Dikritik Rektor Paramadina, Menkeu: Salah Undang-Undangnya, Pak Didik Harus Belajar!

- Rabu, 17 September 2025 | 02:35 WIB
Dikritik Rektor Paramadina, Menkeu: Salah Undang-Undangnya, Pak Didik Harus Belajar!




POLHUKAM.ID - Menteri Keuangan (Menkeu) Purbaya Yudhi Sadewa membantah kritik yang dialamatkan ekonom senior Indef Prof Didik Junaidi Rachbini terkait penempatan dana Rp 200 triliun di Bank Himpunan Negara (Himbara). 


Menurut Didik, kebijakan Menkeu Purbaya melanggar Undang-Undang Dasar (UUD) 1945.


"Pak Didik salah undang-undangnya," kata Purbaya menjawab pertanyaan Republika.co.id di Istana Kepresidenan Jakarta, Selasa (16/9/2025).


Purbaya mengungkapkan, ia sempat dikontak pakar perundang-undangan Lambock V Nahattands yang menjelaskan dasar hukum kebijakan pemindahan dana pemerintah di Bank Indonesia (BI) ke lima bank pelat merah


Hasil diskusi itu, menyimpulkan jika argumen Didik yang merupakan rektor Universitas Paramadina salah besar.


"Saya tadi ditelepon Pak Lambock, ahli undang-undang kan, dia bilang ke saya, 'Pak Didik salah'. Dan hal ini pernah dilakukan sebelumnya, dan ini bukan.. Uang kita yang dipindahkan saja," ucap Purbaya.

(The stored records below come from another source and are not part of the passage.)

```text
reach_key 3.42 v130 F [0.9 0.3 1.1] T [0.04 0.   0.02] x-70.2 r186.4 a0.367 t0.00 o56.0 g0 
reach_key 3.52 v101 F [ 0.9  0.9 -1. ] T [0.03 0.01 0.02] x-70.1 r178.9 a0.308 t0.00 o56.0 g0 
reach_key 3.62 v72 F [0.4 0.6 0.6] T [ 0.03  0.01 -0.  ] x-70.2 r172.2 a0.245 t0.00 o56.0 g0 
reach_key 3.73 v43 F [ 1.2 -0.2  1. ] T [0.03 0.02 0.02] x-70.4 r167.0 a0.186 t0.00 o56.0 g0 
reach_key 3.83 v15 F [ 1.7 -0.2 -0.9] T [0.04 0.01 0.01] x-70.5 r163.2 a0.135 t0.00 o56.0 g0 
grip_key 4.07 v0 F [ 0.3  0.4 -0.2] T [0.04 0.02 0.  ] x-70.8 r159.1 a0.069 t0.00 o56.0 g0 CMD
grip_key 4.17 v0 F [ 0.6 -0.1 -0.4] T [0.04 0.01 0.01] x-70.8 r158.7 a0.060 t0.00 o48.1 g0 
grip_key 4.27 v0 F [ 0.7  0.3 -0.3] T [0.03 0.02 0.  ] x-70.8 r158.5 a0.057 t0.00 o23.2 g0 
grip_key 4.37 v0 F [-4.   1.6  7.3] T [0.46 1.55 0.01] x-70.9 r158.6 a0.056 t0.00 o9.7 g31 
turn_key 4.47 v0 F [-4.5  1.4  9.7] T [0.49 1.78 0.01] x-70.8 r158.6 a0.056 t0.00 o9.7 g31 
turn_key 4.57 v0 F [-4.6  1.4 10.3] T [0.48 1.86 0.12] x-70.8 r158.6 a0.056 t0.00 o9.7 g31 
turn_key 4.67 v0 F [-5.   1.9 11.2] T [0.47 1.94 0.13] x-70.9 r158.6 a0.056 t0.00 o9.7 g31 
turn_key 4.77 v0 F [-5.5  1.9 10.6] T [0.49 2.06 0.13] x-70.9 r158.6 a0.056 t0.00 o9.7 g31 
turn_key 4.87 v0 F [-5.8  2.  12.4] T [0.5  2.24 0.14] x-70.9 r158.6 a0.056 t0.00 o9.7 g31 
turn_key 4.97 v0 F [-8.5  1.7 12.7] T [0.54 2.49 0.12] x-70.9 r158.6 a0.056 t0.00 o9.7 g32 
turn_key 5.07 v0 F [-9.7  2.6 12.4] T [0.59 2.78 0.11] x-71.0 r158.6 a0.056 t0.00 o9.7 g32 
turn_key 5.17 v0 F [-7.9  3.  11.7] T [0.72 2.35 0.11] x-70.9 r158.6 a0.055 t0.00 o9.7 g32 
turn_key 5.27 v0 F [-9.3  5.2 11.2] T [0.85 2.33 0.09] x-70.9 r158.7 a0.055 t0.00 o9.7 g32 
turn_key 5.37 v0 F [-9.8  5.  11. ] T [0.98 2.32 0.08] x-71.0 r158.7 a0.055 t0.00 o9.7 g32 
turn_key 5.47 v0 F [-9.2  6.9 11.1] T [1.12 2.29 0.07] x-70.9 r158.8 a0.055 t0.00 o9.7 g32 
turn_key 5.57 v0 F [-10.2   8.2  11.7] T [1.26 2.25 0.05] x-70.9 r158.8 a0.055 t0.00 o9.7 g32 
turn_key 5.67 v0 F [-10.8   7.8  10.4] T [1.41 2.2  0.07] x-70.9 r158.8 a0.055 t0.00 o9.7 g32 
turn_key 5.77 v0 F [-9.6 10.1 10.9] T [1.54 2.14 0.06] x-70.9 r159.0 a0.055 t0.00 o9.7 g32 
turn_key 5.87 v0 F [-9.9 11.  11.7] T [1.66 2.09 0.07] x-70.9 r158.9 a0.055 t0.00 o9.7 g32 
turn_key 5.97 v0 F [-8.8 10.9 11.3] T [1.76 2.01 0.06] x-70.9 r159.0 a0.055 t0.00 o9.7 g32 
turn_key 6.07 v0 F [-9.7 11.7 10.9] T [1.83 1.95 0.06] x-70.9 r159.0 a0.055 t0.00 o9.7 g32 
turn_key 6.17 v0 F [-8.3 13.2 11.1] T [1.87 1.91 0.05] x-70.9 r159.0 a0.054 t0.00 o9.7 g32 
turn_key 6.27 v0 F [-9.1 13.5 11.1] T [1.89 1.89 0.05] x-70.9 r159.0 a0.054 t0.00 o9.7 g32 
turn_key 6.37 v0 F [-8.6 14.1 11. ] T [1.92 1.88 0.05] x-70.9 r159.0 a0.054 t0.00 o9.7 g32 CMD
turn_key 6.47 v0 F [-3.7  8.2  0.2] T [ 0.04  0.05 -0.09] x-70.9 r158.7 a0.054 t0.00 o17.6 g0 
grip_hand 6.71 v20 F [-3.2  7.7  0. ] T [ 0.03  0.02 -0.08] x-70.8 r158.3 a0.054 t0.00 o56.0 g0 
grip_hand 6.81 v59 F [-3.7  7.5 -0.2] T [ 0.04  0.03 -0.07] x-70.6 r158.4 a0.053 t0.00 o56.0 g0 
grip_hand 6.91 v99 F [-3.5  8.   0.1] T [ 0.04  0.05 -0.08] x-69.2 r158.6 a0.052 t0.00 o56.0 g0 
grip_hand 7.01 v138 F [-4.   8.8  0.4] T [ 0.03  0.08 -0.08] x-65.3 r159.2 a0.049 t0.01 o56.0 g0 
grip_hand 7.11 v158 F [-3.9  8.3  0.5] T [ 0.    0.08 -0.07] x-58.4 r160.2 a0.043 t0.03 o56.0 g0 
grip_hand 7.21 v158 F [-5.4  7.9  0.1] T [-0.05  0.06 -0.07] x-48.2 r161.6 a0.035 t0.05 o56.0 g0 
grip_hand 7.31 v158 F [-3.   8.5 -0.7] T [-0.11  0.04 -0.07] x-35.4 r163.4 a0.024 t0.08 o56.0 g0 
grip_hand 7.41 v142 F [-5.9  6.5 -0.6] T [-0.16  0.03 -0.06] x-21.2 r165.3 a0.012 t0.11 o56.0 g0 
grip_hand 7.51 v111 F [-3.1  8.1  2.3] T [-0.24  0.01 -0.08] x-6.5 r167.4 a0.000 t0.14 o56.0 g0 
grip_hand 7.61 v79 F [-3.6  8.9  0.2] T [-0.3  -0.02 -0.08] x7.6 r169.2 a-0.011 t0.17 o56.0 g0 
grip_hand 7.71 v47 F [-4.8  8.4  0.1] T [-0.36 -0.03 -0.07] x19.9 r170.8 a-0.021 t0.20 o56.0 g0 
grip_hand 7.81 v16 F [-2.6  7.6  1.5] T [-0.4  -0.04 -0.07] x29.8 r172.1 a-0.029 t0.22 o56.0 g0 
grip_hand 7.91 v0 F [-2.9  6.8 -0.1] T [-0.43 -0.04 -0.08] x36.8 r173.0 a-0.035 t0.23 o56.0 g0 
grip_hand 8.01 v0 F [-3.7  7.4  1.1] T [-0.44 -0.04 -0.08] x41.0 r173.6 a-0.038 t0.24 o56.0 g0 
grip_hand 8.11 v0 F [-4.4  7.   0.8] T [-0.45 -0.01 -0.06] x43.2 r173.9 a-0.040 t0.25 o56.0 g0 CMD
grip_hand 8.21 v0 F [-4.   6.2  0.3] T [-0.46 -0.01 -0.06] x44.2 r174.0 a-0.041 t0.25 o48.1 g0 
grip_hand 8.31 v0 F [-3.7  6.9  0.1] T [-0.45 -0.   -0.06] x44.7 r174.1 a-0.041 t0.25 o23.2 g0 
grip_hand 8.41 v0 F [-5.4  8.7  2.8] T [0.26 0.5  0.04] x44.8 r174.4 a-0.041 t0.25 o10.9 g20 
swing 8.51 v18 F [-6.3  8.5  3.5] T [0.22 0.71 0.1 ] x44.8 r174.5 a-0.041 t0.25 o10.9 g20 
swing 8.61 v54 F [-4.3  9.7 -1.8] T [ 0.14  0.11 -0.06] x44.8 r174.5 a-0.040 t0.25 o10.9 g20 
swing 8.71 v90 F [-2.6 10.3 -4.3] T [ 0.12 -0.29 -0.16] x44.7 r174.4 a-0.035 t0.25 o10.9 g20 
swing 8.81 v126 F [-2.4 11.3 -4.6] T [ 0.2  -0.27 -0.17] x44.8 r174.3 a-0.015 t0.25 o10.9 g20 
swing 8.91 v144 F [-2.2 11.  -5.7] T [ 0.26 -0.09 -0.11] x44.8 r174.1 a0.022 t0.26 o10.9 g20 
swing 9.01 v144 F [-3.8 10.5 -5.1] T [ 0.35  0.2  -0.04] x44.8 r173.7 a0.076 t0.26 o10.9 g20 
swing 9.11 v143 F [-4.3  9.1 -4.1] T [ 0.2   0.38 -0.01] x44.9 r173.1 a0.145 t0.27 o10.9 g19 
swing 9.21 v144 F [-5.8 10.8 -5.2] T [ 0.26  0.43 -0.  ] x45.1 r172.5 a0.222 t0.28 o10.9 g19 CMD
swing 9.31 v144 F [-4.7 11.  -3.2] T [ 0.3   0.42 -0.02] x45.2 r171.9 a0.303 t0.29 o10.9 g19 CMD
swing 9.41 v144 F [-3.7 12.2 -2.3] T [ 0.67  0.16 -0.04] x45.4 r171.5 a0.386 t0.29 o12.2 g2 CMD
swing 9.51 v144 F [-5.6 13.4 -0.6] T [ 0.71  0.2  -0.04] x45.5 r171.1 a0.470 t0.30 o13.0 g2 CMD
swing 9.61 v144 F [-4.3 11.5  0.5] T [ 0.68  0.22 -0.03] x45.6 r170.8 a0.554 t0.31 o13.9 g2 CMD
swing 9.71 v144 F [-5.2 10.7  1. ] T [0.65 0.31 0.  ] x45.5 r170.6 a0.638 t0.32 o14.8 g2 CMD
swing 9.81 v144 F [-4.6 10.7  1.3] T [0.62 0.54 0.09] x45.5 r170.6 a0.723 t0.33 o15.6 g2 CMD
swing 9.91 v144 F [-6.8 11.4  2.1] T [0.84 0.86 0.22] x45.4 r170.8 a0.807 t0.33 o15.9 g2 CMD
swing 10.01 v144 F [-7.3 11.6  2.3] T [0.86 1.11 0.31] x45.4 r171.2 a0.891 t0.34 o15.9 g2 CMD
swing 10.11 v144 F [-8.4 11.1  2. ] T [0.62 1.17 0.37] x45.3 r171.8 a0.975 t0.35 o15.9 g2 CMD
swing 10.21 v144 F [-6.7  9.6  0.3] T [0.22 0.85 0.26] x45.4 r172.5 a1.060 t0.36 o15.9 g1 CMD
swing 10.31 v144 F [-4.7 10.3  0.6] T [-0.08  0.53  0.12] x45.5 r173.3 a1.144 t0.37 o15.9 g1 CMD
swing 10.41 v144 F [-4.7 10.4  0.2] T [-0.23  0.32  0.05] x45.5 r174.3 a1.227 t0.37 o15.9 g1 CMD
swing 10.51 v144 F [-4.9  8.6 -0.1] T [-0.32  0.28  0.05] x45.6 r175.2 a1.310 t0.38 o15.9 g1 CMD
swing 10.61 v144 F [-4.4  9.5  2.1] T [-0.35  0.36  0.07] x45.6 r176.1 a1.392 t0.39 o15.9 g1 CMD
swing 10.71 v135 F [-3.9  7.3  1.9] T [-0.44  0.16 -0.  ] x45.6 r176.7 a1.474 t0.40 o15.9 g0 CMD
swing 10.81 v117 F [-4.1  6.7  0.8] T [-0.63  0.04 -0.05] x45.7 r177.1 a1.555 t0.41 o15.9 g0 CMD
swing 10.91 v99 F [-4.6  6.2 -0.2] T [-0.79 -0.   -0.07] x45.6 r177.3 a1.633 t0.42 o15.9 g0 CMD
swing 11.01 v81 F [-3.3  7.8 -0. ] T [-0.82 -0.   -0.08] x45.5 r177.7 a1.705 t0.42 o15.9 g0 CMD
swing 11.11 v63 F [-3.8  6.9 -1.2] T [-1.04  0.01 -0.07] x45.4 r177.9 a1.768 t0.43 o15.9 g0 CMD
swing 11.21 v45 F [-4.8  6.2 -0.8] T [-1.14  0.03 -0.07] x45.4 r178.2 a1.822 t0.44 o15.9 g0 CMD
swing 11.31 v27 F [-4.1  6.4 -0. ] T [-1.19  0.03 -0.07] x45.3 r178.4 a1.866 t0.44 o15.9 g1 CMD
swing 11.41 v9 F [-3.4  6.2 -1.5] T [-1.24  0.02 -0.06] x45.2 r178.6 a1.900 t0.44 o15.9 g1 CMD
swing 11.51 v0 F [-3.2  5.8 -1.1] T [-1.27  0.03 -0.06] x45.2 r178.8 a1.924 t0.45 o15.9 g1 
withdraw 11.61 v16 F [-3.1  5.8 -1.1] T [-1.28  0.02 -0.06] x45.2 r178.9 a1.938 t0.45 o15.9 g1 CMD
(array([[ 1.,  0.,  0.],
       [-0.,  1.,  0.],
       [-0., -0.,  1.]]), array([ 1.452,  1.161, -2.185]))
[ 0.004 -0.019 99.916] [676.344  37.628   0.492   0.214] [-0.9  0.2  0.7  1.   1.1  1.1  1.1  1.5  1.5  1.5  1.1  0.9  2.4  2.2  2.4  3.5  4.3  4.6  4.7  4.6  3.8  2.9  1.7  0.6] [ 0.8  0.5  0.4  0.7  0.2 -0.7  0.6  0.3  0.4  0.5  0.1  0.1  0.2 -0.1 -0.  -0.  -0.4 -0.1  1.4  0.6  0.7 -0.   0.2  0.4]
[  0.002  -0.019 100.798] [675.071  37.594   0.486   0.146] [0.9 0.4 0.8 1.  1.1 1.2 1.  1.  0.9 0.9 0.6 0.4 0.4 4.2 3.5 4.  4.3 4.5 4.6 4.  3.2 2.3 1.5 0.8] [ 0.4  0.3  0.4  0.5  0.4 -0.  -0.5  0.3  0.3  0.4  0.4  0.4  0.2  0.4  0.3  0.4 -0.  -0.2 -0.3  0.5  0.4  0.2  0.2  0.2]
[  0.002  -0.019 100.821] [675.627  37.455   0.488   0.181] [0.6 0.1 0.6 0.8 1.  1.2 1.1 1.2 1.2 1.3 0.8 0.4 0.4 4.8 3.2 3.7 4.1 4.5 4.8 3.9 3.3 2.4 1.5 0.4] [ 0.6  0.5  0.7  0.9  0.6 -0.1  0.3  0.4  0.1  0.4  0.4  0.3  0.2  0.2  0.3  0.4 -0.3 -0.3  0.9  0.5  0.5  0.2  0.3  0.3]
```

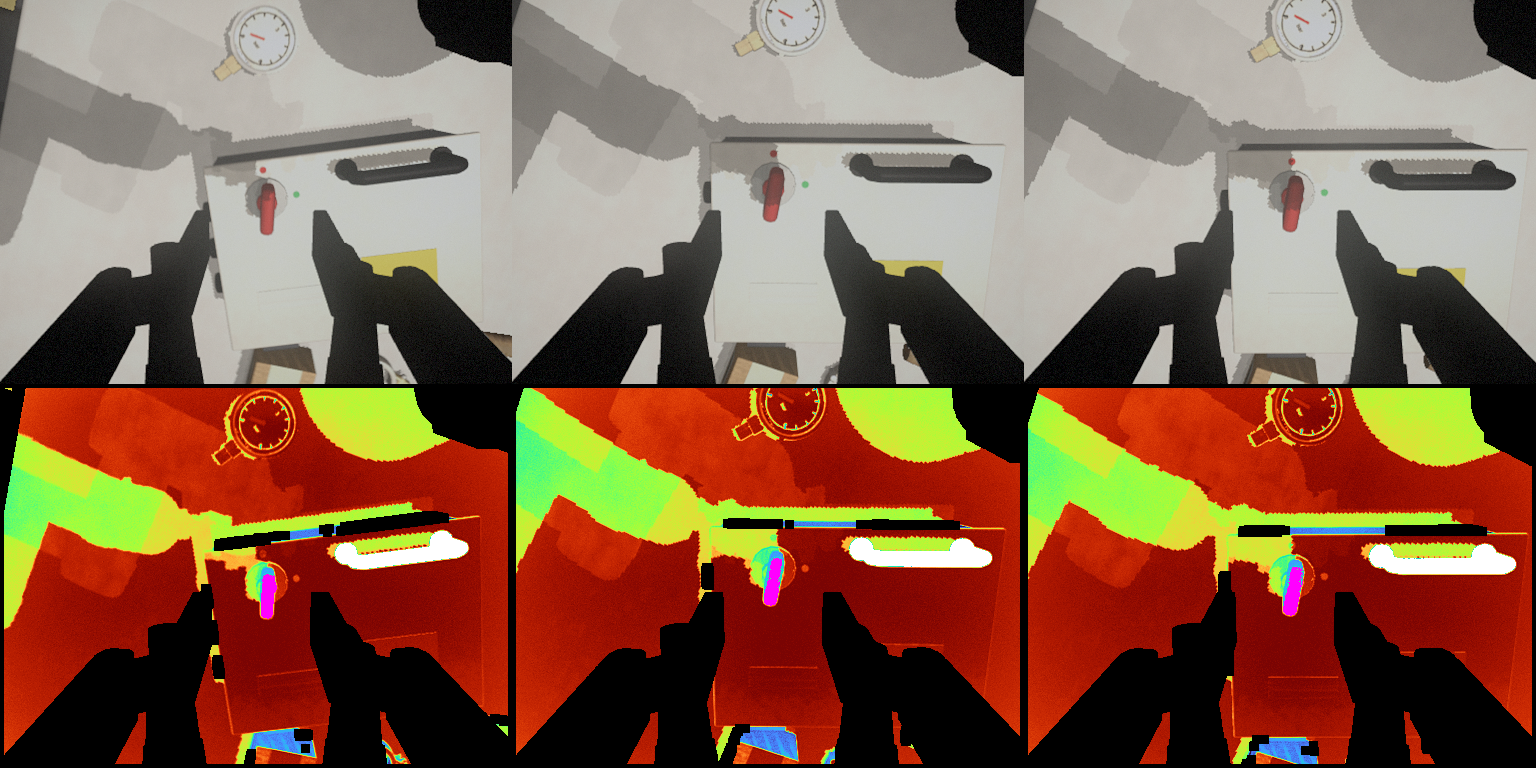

Dia pun balik menyarankan Didik untuk belajar perundang-undangan lagi agar tepat ketika mengkritiknya. 


"Dan saya sudah konsultasi ahli-ahli hukum di Kemenkeu dulu pernah dijalankan tahun 2008 bulan September, 2021 bulan Mei, dan tidak ada masalah. Pak Didik harus belajar lagi," ujar Purbaya.


Sebelumnya, Rektor Universitas Paramadina, Didik Junaidi Rachbini mengkritik langkah Menteri Keuangan (Menkeu) Purbaya Yudhi Sadewa yang memindahkan dana pemerintah di Bank Indonesia (BI) sebesar Rp200 triliun ke Himpunan Bank Negara (Himbara). 


Adapun dana Rp200 triliun itu dibagi masing-masing Rp55 triliun ke Bank Mandiri, BRI, dan BNI.


Kemudian, BTN mendapatkan Rp25 triliun dan BSI Rp10 triliun. 


Didik menilai, penempatan dana tersebut melanggar konstitusi dan beberapa UU yang berlaku.


"Kebijakan spontan pengalihan anggaran negara Rp 200 triliun ke perbankan dan kemudian masuk ke kredit perusahaan, industri atau individu merupakan kebijakan yang melanggar prosedur yang diatur oleh Undang-Undang Keuangan Negara dan Undang-Undang APBN, yang didasarkan pada Undang-Undang Dasar," ujar Didik dalam siaran pers kepada Republika di Jakarta, Senin (15/9/2025).


Ia menekankan, proses penyusunan, penetapan, dan alokasi APBN diatur oleh tiga hal. 


Pertama UUD 1945 Pasal 23, berikutnya Undang-Undang (UU) Nomor 17 Tahun 2003 tentang Keuangan Negara, dan terakhir UU APBN setiap tahun. 


Aturan itu adalah prosedur resmi dan aturan main ketatanegaraan yang harus dijalankan.


"Karena anggaran negara masuk ke dalam ranah publik. Anggaran negara bukan anggaran privat atau anggaran perusahaan," ujar Didik.


Ekonom senior Indef tersebut menyebut, proses kebijakan yang benar harus dijalankan berdasarkan aturan main. 


Pasalnya, jika tidak maka pada masa mendatang akan menjadi preseden anggaran publik dipakai seenaknya, semau gue, dan sekehendak pejabatnya secara individu.


"Alokasi anggaran negara tidak bisa dijalankan atas perintah menteri atau perintah Presiden sekalipun. Pejabat-pejabat negara tersebut harus taat aturan menjalankan kebijakan sesuai rencana kerja pemerintah (RKP), yang datang dari kementerian/lembaga dan pemerintah daerah. Tidak ada tiba-tiba program datang nyelonong di tengah-tengah semaunya," jelas Didik.


Menurut Didik, program-program yang disusun teratur ada di dalam nota keuangan yang secara resmi diajukan oleh pemerintah kepada DPR


Karena anggaran negara ialah ranah publik, sambung dia, proses politik lewat legislasi dinilai mesti dijalankan bersama oleh DPR dengan pembahasan-pembahasan di setiap komisi dengan menteri-menteri dan badan anggaran.